Simple enum derives Debug and Clone take long time to compile

#[derive(PartialEq, Eq, Hash, Debug, Clone)]
pub enum Enum1 {
    // 20,000 more

The cargo expand shows that the Debug and Clone traits is expanded to large match with 20000 arms

// Debug
match (&*self,) {
    (&Enum1::Item1,) => {
        let debug_trait_builder =
            &mut ::core::fmt::Formatter::debug_tuple(f, "Item1");
    // 20,000 more
// Clone
match (&*self,) {
    (&Enum1::Item1,) => Enum1::Item1,
    // 20,000 more

The cargo rustc self profile shows the bottleneck:
type_check_crate > item_bodies_checking > typeck_item_bodies > typeck 18.2% of the time
match_checking > misc_checking_2 > check_match 29.5% of the time each * 2 times
MIR_borrow_checking > mir_borrowck 17% of the time

I want to improve the speed of compilation.
For the Debug trait, I'm planning to use a lazy_static hashmap to map the variants to string. Hopefully it's not a big problem.
For the Clone trait, since all the variants hold no data inside, I want to use a bitwise Copy, but Copy requires Clone to be implemented. Is there some way I can do a simple copy here?

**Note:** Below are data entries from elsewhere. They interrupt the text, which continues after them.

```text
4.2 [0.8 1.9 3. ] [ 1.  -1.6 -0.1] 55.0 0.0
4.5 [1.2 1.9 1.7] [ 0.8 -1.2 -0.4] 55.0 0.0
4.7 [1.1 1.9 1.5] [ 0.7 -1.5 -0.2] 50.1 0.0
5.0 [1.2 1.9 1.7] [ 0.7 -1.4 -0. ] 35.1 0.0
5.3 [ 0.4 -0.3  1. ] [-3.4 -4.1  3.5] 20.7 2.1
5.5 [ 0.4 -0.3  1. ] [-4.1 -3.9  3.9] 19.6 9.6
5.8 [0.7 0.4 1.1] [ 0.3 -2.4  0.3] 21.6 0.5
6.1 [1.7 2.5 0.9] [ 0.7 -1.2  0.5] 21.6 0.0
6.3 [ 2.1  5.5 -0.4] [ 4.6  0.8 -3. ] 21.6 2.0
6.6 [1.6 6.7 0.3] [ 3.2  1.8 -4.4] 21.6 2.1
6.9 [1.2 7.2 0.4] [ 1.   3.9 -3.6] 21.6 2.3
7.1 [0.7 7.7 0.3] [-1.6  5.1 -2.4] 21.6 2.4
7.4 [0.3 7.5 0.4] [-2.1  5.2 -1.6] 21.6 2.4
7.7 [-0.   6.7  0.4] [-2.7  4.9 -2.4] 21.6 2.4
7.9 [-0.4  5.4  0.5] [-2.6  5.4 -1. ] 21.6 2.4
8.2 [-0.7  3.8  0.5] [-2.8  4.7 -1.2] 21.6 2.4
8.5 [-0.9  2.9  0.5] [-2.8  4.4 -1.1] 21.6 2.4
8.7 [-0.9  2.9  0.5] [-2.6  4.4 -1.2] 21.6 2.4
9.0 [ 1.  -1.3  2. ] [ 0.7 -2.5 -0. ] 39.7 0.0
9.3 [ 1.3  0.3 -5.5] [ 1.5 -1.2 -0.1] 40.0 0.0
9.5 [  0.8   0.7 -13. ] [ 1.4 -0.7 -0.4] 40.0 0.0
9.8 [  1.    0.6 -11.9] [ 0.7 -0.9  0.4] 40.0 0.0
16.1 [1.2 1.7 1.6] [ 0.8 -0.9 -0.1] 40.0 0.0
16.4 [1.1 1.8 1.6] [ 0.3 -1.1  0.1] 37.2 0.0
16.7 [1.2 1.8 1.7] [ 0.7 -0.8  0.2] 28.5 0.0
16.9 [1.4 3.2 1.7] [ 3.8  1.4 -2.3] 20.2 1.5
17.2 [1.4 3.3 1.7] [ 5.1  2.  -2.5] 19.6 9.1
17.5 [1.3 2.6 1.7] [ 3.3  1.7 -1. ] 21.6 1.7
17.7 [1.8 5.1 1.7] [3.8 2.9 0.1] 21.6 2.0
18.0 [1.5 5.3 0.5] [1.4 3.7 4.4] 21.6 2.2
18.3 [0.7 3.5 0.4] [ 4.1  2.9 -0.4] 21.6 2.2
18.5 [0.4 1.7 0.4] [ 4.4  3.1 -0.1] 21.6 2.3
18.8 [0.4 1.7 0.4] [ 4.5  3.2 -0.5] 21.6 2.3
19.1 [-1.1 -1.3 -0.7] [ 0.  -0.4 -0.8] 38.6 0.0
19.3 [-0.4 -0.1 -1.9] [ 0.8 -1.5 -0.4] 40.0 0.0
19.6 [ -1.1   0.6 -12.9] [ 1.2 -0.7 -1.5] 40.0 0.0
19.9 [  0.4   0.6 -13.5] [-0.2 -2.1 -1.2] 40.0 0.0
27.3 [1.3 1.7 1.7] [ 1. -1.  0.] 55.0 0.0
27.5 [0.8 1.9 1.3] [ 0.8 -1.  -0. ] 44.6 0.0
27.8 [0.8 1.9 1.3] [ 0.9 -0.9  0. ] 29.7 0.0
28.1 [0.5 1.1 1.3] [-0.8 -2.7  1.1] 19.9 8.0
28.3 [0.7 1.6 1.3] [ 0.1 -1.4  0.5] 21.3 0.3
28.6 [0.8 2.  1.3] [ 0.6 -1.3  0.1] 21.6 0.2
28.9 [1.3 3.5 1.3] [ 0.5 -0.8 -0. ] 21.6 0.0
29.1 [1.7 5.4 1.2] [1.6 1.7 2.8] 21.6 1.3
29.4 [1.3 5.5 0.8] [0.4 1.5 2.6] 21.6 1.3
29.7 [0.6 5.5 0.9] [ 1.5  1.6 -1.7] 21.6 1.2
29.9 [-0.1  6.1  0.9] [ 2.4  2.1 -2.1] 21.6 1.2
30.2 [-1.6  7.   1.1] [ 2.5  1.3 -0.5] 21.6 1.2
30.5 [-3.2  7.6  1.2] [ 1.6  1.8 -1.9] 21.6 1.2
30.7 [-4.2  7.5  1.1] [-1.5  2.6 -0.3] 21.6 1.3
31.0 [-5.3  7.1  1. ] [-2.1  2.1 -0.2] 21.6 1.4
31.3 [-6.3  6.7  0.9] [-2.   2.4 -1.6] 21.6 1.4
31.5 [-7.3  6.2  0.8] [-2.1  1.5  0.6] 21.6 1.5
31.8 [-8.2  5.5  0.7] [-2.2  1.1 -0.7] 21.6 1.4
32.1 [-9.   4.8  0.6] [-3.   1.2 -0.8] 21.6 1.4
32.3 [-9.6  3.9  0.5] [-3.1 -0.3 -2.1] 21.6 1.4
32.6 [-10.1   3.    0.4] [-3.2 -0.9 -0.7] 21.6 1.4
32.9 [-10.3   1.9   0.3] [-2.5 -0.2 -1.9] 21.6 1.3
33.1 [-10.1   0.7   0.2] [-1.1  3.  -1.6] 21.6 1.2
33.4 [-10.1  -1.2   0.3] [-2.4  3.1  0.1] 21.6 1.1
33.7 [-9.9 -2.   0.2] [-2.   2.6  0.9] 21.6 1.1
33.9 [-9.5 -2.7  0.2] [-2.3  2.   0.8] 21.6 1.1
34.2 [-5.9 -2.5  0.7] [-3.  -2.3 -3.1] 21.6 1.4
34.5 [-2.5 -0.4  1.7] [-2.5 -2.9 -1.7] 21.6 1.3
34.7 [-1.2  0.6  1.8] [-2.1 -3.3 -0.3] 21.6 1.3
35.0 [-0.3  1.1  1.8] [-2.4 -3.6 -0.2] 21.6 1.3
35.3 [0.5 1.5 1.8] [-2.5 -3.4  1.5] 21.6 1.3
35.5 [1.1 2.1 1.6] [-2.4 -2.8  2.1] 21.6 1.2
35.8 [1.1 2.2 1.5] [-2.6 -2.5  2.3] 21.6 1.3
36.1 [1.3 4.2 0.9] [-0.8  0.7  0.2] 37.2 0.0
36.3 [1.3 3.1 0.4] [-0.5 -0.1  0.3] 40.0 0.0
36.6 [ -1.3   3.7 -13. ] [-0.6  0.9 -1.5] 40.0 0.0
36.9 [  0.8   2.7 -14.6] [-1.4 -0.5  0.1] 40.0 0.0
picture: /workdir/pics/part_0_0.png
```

Ways that I haven't tried yet:
num_traits::FromPrimitives & ToPrimitives

Any suggestion appreciates!

Implement Clone as just

impl Clone for Enum1 {
    fn clone(&self) -> Self { *self }

And you can implement PartialEq by delegating to (*a as usize).eq(&(*b as usize)) to also save a bunch of compilation time.


Great thanks!

For the PartialEq, the default generated implementation is comparing the discriminant_value, which is fine here. Some code looks redundant, but it should be easy for the compiler to optimize it without much time.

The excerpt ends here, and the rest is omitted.